Not that the house was too big, but I was tired of cleaning it. I wasn’t getting any younger. Then, there was the commute to work—what a waste of time.

Time, the bathroom mirror was saying to me, you can’t afford to waste any more of it on the headaches this house gives you. Look at yourself.

I did, good and hard. My reflection was a thinner version of my mother’s, like her mouth’s little sagging corners and the small puckers of skin under her eyebrows. My eyeliner always reprinted itself on my puffy eyelids. Time’s corrosion was etching tiny lines from my upper lip to my nose. When I stared into the reflection of my irises, however, still brown and free from capillary entanglements, I saw the original me, the one I knew was keeping my eyes open to possibilities. A fresh start and an infusion of cash would energize me, I thought, so I sold the house and moved into the high-rise. Now, with even fewer possessions, I looked forward to a cozy place all my own.

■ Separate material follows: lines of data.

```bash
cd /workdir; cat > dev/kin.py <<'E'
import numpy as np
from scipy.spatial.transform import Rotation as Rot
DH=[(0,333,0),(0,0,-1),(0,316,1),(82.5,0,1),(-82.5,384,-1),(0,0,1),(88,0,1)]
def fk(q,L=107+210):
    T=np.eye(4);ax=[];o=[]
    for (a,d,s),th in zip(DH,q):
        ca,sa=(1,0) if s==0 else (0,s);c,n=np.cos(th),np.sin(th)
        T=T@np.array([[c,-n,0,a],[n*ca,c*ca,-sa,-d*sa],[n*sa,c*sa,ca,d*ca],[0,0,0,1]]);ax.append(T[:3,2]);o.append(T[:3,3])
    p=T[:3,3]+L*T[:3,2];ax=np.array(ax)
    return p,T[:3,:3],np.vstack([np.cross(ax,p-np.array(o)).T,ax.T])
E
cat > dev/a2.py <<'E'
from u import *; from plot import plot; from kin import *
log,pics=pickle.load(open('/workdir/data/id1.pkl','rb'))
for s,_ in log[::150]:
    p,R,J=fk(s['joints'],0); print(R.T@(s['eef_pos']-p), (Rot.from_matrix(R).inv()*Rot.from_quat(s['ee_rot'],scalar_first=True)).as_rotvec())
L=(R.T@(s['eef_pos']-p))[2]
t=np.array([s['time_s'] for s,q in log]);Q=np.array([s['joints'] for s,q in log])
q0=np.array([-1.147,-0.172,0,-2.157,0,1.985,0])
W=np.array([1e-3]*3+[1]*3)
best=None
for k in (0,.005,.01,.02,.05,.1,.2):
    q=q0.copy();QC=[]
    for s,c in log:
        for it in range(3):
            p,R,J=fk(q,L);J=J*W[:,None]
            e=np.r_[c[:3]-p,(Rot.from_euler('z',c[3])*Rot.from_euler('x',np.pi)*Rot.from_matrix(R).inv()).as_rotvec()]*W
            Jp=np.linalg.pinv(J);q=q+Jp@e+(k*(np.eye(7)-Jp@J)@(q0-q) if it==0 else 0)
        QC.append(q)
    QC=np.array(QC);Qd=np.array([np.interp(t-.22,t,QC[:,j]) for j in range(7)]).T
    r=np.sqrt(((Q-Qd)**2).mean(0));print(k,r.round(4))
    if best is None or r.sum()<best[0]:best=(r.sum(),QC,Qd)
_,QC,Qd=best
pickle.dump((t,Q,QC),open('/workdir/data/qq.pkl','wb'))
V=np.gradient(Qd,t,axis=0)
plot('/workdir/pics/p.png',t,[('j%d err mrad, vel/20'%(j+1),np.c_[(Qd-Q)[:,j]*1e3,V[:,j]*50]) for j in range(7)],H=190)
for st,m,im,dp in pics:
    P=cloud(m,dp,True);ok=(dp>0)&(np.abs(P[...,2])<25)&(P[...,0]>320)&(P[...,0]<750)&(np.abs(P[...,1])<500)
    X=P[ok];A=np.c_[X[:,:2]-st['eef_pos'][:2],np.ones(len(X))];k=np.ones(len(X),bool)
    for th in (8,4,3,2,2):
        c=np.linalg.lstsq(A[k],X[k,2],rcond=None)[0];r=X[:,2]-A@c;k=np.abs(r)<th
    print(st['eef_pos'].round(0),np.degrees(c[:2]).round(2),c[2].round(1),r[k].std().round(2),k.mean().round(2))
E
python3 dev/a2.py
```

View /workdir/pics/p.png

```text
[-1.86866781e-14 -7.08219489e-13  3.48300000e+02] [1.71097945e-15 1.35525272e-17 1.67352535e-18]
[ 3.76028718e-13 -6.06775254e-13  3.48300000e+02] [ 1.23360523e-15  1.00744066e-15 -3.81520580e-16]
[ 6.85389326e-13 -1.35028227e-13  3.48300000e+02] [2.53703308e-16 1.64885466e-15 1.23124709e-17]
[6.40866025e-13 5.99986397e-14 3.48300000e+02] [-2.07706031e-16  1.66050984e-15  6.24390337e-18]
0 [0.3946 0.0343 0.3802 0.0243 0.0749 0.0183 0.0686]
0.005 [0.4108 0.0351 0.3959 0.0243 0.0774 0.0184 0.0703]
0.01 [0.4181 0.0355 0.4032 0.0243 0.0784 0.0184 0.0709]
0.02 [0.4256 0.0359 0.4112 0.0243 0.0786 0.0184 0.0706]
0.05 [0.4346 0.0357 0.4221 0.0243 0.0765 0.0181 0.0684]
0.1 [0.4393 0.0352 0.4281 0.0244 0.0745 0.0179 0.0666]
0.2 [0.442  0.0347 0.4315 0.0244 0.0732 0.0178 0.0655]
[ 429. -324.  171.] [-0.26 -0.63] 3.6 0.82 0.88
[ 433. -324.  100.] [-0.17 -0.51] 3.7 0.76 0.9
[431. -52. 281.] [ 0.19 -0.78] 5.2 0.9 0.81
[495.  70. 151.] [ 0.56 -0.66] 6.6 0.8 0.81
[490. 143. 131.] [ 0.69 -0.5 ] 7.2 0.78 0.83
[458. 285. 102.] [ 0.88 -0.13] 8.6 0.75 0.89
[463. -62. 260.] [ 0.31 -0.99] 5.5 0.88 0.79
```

The first week in my new walk-up, I spent hours arranging furniture. I put an IKEA daybed with two drawers in the second bedroom, just in case. Other delightful dilemmas arose. Should my bed go up against my bedroom’s window or face it? Would there be room for an armchair if I angled the bed into a corner? Would a bright Hawaiian-themed shower curtain be too much to face in the morning? Little things. I was so busy setting up the kitchen and finding places to store my still abundant gadgets, I didn’t notice much else.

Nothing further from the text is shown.